Couple in battle to clear names

A FORMER St Patrick’s College teacher says she and her partner are living a nightmare eight months after they were accused of planning to blow up a Middle Eastern consulate where they worked.

Fiona Sheehan and Mark Anstee are locked in a battle to clear their names after a colleague accused Mr Anstee of wanting to build a bomb and attack the Australian consulate in Dubai earlier this year.

Fiona Sheehan and Mark Anstee

Fiona Sheehan and Mark Anstee

The couple, who now live in Canberra, vehemently deny the terrorism allegations.

Mr Anstee, who worked at the Immigration Department in Hobart before a stint in Dubai, was sacked from his job as a visa officer just days after the complaint.

Government documents released under Freedom of Information laws show the Australian Federal Police were instructed to list Mr Anstee as a person of interest and was described on an official security report as a ‘‘budding terrorist’’.

Ms Sheehan, the daughter of the late, long-serving Tasmanian Senator Brian Harradine, was also listed as a person of interest and co-conspirator in the security report.

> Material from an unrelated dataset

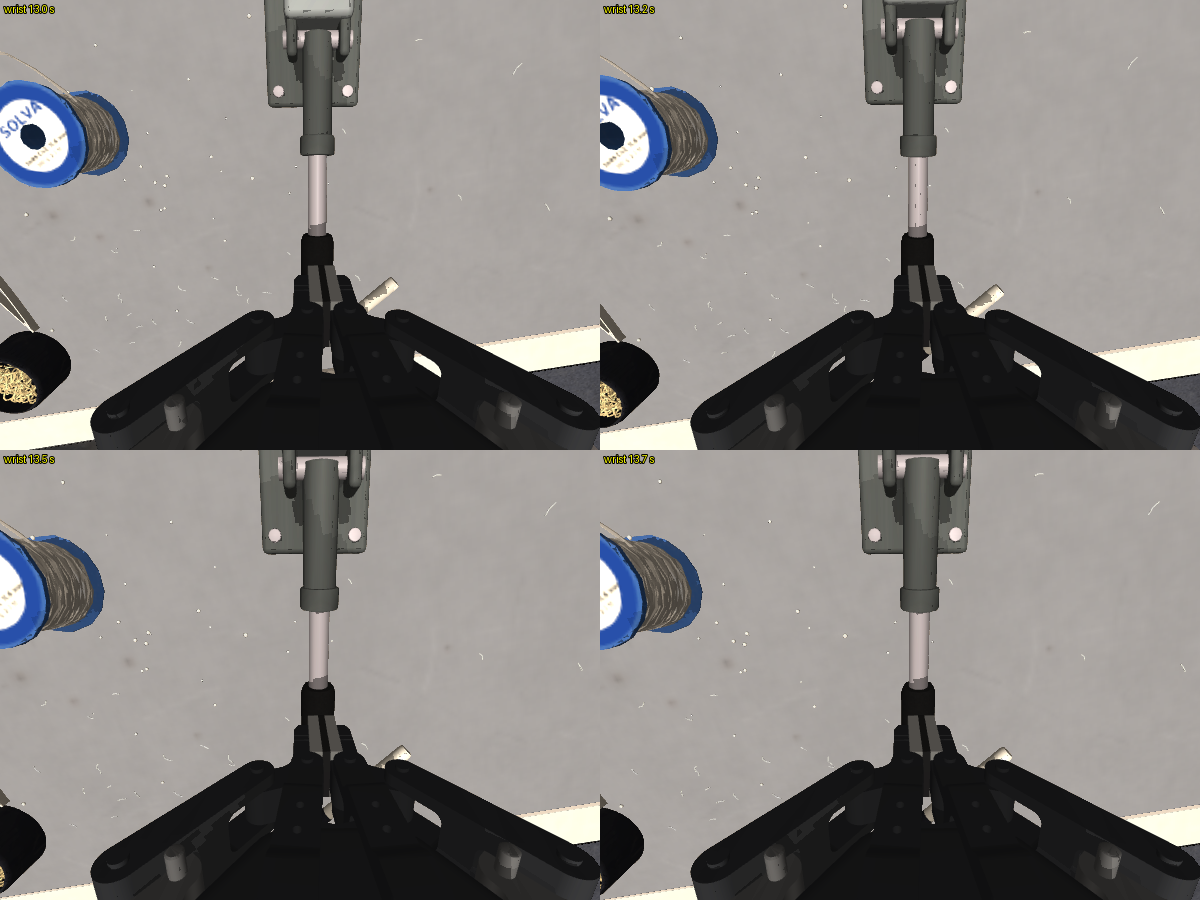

They believe the complaint was motivated by a workplace dispute.

Mr Anstee fled the country soon after responding to the allegations in fear of the Dubai justice system.

‘‘As soon as you draw attention to yourself it’s very serious over there,’’ Ms Sheehan told The Examiner.

Ms Sheehan said they were never given a copy of the allegations, and had to fight bureaucracy to receive them.

‘‘It’s just dreadful and unbelievable,’’ Ms Sheehan said.

‘‘I have no doubt this will be on my record forever,’’ she said.

The couple have written thousands of words of complaints and requests to the ombudsman and various government departments.

An internal report by the Immigration Department found there was no basis for Mr Anstee to be considered a ‘‘budding terrorist’’, but the witness who made the allegation was ‘‘credible’’.

A spokeswoman for the Department of Immigration and Border Protection said the agency had undertaken a thorough investigation of the allegations made by Mr Anstee regarding his sacking.

‘‘The issues raised by the ex-employee are complex and involved a number of lines of inquiry,’’ the spokeswoman said.

The department commissioned an independent investigator in August, and released a confidential report at the end of last month.

The spokeswoman said the department was implementing its recommendations and acknowledged there were some ‘‘process issues’’ during the course of the initial investigation into Mr Anstee.

Mr Anstee has not worked since the allegations.

‘‘We can’t believe eight months on after such a serious allegation we are still living a nightmare,’’ Ms Sheehan said.

‘‘Mark will never get a job ... our lives have been ruined,’’ she said.

Ms Sheehan said the couple were considering legal action, and have been told they will receive a ‘‘letter of regret’’ from the department.

‘‘A letter of apology won’t put us back in the position we were eight months ago where we had this wonderful future where we would live happily ever after together,’’ she said.